V. Enter the Population

1. Speciation is generally thought of as a change in the features of individual organisms. And,

of course, this is not completely wrong: as we shall see, speciation is both the cause and the

consequence of individual-level change. I have, however, been emphasizing the role of

ensembles and population structures in evolution. Species, and even more so populations, are

evolved and evolving complex systems (Vrba 1995). Gene exchange and competition within

these ensembles, and their radiation into specialized ecological niches, are major factors in

evolution; they are factors that involve the ensembles as coherent and unitary causal actors.

Moreover, the differentiation of species from one another is not, as I argued earlier, primarily

the emergence of new individual characteristics, but the emergence of new population

structures to adapt to specialized needs.

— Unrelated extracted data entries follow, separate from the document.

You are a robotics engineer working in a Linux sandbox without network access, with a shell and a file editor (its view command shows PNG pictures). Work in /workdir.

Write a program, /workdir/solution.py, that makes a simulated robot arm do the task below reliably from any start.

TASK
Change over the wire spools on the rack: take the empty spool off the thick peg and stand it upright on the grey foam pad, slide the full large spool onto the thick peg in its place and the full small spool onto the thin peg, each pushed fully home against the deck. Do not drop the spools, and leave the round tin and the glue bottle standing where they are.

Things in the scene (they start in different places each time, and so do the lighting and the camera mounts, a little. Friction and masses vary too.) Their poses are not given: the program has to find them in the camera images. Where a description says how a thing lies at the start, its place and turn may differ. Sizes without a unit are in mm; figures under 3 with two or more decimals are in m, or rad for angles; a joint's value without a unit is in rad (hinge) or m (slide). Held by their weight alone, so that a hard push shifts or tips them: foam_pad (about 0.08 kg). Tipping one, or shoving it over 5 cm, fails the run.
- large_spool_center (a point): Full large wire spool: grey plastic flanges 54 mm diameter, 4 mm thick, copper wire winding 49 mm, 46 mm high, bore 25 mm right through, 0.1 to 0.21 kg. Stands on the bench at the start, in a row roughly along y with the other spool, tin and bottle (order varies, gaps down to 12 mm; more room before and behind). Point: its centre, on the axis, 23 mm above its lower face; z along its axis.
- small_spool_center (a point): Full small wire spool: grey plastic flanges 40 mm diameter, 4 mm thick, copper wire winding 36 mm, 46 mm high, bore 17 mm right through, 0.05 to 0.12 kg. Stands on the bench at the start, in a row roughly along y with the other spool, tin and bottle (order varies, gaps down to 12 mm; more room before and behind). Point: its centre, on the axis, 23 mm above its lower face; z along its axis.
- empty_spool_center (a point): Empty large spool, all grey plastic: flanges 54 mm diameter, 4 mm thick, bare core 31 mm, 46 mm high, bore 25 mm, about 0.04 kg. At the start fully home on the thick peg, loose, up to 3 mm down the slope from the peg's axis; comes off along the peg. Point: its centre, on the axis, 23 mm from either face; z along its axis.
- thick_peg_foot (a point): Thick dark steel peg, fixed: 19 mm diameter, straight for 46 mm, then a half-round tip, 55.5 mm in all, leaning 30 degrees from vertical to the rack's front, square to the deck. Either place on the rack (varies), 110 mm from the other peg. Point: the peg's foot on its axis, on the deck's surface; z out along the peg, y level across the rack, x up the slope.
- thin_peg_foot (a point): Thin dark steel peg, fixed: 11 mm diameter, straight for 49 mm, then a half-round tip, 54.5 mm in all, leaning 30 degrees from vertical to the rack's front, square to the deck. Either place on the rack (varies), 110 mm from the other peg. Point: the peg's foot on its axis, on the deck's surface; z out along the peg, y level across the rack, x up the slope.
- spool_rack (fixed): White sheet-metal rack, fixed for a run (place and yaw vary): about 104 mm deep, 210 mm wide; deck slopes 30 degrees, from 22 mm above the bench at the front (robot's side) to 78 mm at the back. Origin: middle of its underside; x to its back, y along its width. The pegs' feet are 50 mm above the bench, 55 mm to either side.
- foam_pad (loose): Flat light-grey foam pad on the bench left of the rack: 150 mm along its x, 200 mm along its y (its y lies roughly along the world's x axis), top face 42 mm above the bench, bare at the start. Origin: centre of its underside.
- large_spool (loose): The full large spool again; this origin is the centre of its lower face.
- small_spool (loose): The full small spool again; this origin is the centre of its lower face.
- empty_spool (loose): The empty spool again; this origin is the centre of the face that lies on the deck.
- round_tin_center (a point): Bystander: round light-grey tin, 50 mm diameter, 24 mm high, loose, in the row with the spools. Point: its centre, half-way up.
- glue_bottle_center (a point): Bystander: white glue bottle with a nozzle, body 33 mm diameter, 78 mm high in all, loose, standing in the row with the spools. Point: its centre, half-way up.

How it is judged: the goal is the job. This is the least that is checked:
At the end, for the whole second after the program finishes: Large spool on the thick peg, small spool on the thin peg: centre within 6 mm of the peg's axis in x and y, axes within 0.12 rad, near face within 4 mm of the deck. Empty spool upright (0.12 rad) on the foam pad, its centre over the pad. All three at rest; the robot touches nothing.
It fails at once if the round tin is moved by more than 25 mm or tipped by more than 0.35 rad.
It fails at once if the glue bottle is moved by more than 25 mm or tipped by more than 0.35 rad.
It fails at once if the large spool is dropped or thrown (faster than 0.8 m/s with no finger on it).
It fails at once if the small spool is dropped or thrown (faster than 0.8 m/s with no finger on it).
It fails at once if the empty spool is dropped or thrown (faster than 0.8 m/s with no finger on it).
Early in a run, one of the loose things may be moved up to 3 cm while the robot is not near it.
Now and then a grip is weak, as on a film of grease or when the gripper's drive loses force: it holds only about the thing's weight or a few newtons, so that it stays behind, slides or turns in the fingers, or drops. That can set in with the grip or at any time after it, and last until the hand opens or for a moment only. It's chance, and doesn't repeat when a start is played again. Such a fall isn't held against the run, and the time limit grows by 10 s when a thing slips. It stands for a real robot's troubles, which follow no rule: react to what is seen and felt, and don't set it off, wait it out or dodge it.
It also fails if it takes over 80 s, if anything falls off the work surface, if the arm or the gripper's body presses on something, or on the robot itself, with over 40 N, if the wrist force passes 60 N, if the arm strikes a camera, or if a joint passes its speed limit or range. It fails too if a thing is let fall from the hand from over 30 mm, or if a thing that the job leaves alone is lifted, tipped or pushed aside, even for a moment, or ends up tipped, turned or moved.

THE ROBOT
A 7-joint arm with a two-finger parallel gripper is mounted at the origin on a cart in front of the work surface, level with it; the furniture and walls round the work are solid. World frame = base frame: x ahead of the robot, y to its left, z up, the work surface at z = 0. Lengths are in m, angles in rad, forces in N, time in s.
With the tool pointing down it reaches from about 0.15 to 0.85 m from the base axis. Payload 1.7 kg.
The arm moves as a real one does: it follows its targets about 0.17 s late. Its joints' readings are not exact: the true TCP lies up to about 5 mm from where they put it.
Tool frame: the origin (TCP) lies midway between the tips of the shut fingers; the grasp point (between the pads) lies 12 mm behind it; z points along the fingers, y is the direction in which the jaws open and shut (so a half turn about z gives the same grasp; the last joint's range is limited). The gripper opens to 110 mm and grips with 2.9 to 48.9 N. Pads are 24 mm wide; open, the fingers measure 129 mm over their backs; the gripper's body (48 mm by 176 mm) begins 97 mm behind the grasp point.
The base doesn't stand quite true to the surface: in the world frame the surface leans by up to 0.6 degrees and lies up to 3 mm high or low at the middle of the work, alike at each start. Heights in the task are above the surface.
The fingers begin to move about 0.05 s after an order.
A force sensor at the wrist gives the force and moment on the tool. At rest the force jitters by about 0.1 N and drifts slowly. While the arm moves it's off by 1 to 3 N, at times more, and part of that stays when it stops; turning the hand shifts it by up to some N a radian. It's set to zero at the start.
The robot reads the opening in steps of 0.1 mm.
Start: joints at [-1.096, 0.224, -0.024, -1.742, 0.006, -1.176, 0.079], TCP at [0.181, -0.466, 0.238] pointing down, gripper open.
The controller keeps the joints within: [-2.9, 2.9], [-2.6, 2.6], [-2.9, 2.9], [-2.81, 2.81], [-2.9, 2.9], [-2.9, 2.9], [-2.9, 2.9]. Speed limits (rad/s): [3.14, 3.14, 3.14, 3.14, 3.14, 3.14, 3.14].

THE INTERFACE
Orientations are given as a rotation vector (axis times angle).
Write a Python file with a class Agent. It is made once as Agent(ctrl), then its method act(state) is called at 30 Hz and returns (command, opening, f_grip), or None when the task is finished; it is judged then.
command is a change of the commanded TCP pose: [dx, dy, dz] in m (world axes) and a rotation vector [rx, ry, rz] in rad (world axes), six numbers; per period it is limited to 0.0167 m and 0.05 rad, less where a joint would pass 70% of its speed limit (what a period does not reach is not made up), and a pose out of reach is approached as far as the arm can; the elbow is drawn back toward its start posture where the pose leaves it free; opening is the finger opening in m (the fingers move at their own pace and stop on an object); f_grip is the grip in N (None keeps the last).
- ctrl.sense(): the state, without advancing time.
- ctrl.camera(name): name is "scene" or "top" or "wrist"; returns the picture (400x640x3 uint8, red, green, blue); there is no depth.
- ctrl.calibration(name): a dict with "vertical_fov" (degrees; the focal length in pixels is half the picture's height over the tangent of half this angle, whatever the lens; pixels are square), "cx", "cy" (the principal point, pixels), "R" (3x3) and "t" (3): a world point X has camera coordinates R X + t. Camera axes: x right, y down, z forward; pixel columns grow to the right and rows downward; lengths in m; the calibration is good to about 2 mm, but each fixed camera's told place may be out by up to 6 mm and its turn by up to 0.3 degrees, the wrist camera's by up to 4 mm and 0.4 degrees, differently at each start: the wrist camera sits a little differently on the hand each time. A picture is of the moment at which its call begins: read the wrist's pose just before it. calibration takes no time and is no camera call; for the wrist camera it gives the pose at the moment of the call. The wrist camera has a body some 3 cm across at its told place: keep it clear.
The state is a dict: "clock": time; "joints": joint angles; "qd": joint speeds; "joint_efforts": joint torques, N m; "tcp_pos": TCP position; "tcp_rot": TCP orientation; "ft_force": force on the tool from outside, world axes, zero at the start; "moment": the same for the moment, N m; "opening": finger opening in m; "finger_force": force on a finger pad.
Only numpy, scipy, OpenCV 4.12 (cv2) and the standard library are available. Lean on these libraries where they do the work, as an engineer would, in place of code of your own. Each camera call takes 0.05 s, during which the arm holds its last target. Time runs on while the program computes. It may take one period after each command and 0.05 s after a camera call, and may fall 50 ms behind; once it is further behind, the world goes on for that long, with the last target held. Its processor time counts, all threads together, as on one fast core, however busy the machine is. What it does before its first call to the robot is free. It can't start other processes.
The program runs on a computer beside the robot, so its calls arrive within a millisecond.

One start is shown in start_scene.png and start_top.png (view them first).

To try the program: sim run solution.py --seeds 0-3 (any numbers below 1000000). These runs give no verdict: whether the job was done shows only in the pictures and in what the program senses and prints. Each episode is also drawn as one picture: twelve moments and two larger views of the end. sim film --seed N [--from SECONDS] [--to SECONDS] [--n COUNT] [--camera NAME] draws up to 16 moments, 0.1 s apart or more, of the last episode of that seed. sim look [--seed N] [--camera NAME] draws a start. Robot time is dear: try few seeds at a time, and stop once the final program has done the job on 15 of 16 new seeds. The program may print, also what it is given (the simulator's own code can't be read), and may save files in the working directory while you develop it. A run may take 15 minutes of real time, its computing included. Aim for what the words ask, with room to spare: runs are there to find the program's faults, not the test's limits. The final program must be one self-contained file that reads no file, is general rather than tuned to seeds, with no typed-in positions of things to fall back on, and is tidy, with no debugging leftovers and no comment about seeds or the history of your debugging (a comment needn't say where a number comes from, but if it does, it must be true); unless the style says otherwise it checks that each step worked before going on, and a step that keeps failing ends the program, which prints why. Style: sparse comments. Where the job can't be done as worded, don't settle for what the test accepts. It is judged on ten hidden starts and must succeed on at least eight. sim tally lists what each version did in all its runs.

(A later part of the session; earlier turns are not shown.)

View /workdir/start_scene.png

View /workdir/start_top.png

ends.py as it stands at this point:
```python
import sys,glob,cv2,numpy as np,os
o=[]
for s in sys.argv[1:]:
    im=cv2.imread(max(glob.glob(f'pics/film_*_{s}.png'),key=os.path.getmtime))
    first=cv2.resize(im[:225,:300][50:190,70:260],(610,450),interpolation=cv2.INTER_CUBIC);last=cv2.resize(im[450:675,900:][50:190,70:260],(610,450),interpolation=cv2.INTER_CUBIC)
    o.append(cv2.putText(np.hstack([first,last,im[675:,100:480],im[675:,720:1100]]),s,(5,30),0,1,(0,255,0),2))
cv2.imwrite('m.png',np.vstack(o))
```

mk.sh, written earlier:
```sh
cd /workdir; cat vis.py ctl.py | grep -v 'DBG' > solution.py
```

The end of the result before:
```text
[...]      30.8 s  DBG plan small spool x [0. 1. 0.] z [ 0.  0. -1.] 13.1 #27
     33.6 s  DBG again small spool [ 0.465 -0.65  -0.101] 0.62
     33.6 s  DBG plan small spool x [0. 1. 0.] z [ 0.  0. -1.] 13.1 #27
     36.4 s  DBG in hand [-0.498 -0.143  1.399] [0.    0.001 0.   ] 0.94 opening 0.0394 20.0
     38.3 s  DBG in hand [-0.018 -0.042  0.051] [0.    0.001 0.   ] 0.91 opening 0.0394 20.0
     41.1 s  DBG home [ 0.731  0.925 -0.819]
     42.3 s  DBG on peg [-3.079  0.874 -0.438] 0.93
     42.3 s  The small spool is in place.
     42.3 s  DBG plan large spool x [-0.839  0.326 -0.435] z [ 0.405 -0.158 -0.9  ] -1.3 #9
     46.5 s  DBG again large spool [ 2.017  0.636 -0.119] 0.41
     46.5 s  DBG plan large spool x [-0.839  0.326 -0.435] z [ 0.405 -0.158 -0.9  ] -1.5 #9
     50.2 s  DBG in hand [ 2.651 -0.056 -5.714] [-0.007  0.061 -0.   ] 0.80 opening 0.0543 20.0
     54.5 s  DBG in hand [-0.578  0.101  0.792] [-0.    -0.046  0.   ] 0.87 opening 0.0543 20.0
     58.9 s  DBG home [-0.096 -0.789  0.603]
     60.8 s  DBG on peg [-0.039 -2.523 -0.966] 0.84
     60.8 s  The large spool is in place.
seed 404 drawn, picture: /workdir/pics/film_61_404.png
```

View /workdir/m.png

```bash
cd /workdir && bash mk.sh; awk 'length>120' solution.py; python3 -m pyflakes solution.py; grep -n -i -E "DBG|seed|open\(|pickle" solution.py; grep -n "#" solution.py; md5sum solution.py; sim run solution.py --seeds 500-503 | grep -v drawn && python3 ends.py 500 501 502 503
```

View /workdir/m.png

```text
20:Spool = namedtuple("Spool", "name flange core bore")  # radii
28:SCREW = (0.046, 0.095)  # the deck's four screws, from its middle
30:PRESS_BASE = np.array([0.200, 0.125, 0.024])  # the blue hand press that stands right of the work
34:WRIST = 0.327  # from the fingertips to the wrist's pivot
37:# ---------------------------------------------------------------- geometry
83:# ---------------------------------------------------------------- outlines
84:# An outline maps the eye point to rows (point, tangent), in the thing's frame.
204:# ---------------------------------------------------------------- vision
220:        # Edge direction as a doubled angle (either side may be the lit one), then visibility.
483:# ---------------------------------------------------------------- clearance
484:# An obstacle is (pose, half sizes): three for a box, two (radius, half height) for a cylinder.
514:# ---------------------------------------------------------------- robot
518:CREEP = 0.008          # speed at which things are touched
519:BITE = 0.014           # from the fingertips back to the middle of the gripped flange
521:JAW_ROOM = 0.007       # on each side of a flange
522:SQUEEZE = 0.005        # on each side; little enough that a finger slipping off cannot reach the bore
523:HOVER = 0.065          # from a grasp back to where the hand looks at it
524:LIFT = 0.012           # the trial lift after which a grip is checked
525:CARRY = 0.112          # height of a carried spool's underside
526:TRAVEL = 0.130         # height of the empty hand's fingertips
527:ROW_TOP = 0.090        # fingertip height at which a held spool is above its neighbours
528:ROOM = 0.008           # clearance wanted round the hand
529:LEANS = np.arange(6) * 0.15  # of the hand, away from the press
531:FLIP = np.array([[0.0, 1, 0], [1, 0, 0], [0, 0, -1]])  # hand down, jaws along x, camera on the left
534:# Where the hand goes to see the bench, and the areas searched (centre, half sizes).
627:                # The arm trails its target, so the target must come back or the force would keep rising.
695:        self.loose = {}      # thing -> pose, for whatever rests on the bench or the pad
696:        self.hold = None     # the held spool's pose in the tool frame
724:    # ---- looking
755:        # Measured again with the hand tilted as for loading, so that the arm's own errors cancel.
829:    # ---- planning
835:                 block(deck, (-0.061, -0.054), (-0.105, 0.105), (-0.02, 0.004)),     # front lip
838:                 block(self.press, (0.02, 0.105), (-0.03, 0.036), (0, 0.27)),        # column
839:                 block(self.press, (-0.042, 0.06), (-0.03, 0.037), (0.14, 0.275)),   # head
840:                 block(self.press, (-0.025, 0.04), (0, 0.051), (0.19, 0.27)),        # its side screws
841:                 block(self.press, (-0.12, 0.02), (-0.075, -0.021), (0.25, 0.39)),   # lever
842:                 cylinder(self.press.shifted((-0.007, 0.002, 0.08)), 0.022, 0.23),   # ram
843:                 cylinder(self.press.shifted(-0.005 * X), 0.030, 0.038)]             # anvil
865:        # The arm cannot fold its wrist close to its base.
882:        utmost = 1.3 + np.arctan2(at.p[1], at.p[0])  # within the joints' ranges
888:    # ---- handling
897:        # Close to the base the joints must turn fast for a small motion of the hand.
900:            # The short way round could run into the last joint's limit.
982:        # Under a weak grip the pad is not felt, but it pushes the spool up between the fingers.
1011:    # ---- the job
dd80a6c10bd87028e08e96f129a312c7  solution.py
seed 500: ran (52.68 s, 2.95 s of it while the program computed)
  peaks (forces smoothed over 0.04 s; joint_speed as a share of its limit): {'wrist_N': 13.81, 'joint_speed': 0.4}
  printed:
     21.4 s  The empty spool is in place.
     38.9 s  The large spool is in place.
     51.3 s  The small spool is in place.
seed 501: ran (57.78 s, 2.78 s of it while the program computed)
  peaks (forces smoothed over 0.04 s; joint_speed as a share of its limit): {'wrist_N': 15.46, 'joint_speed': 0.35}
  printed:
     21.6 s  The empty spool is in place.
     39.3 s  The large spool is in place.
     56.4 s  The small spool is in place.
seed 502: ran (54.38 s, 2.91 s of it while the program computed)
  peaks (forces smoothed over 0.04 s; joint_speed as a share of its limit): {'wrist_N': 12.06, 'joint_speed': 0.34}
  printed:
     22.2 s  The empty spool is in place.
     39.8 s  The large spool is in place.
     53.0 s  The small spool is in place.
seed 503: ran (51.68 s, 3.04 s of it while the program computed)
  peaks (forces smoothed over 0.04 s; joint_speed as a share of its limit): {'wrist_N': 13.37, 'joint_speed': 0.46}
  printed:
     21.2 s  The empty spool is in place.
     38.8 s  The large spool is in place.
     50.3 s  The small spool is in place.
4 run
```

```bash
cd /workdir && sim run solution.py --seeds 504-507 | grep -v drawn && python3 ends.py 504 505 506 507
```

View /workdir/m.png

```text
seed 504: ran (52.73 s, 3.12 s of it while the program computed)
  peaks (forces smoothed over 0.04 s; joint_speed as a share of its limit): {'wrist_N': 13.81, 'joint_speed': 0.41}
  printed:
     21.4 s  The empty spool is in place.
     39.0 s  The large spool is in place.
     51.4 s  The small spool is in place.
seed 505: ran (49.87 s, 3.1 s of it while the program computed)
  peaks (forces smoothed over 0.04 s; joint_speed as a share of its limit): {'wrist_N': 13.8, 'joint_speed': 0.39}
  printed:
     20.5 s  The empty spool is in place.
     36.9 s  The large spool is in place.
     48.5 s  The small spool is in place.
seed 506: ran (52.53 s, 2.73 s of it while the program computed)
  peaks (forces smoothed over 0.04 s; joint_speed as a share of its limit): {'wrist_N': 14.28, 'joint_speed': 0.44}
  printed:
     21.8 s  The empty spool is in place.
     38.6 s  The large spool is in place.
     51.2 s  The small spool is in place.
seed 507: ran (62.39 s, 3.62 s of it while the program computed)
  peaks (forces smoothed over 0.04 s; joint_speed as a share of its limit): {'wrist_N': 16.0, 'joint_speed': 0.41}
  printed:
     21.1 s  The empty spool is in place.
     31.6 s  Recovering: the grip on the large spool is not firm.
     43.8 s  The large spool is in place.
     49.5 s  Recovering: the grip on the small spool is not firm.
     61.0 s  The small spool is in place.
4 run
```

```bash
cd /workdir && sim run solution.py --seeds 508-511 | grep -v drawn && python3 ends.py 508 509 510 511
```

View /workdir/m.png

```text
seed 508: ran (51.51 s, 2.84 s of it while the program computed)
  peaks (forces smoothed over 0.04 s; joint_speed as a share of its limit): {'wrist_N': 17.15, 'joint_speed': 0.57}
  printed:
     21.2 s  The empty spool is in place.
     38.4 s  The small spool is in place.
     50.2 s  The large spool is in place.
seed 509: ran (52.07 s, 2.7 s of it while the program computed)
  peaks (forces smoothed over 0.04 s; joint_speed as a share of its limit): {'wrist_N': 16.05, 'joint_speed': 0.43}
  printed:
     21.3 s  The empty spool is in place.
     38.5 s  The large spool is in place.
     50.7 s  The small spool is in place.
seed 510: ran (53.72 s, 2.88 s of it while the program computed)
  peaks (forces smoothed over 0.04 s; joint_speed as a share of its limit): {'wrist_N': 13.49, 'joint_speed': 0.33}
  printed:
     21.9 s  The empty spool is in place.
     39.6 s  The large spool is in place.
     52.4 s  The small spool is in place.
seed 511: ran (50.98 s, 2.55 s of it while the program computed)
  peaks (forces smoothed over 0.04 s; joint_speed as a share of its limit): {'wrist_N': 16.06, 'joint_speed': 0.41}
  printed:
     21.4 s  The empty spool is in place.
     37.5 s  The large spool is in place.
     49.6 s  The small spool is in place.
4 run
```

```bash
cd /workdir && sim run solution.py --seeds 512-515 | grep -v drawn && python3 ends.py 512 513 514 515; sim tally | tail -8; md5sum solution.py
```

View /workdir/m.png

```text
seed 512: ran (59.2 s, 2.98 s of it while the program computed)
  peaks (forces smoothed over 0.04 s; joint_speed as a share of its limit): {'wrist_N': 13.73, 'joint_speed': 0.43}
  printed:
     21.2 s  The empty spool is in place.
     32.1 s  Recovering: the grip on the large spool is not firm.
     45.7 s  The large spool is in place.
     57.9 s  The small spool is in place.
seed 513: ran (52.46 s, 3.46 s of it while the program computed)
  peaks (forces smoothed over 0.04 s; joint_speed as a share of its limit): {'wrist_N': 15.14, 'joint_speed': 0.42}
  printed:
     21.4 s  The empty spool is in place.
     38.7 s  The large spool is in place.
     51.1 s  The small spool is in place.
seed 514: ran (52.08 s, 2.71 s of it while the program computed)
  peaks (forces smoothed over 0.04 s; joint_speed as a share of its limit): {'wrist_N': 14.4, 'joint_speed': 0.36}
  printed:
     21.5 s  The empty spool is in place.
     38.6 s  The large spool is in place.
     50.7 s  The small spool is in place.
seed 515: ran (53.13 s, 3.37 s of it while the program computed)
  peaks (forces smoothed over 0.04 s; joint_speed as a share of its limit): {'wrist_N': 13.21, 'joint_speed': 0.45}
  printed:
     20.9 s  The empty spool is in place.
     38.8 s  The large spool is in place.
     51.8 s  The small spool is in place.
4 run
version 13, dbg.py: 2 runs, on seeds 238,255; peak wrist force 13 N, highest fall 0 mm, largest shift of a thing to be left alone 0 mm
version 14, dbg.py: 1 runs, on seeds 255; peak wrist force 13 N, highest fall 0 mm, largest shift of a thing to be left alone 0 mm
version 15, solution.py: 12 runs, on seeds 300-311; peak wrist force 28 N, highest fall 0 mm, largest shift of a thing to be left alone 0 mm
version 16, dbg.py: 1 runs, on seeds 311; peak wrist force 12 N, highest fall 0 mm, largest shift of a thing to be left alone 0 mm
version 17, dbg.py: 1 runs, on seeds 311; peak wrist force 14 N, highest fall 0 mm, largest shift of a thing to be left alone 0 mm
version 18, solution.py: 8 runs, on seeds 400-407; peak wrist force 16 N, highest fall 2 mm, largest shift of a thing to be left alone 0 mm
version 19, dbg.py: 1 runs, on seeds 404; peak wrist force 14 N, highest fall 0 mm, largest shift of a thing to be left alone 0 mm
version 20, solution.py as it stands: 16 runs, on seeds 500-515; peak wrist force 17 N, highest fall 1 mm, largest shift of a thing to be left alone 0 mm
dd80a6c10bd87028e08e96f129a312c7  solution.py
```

The role of the ensemble is often overlooked in definitions of species. Yet, in view of the

argument given so far, it is natural to understand species not as classes of organisms that share

certain intrinsic characteristics, but rather as ensembles of organisms with characteristics that

enable them as ensembles to follow separate evolutionary trajectories. To facilitate such an

approach, I shall propose that populations mediate species-membership – species are

collections of populations. I shall propose, further, that individual organisms are members of

species because they are members of populations that belong to species. I shall attempt to

build this change of perspective into the definition of speciation. I claim that speciation is

something that happens to an ensemble – to wit, that it diverges from others, with the

consequence that two complex systems emerge, each subject separately to reproductive and

ecological integration, where previously there was only one such system.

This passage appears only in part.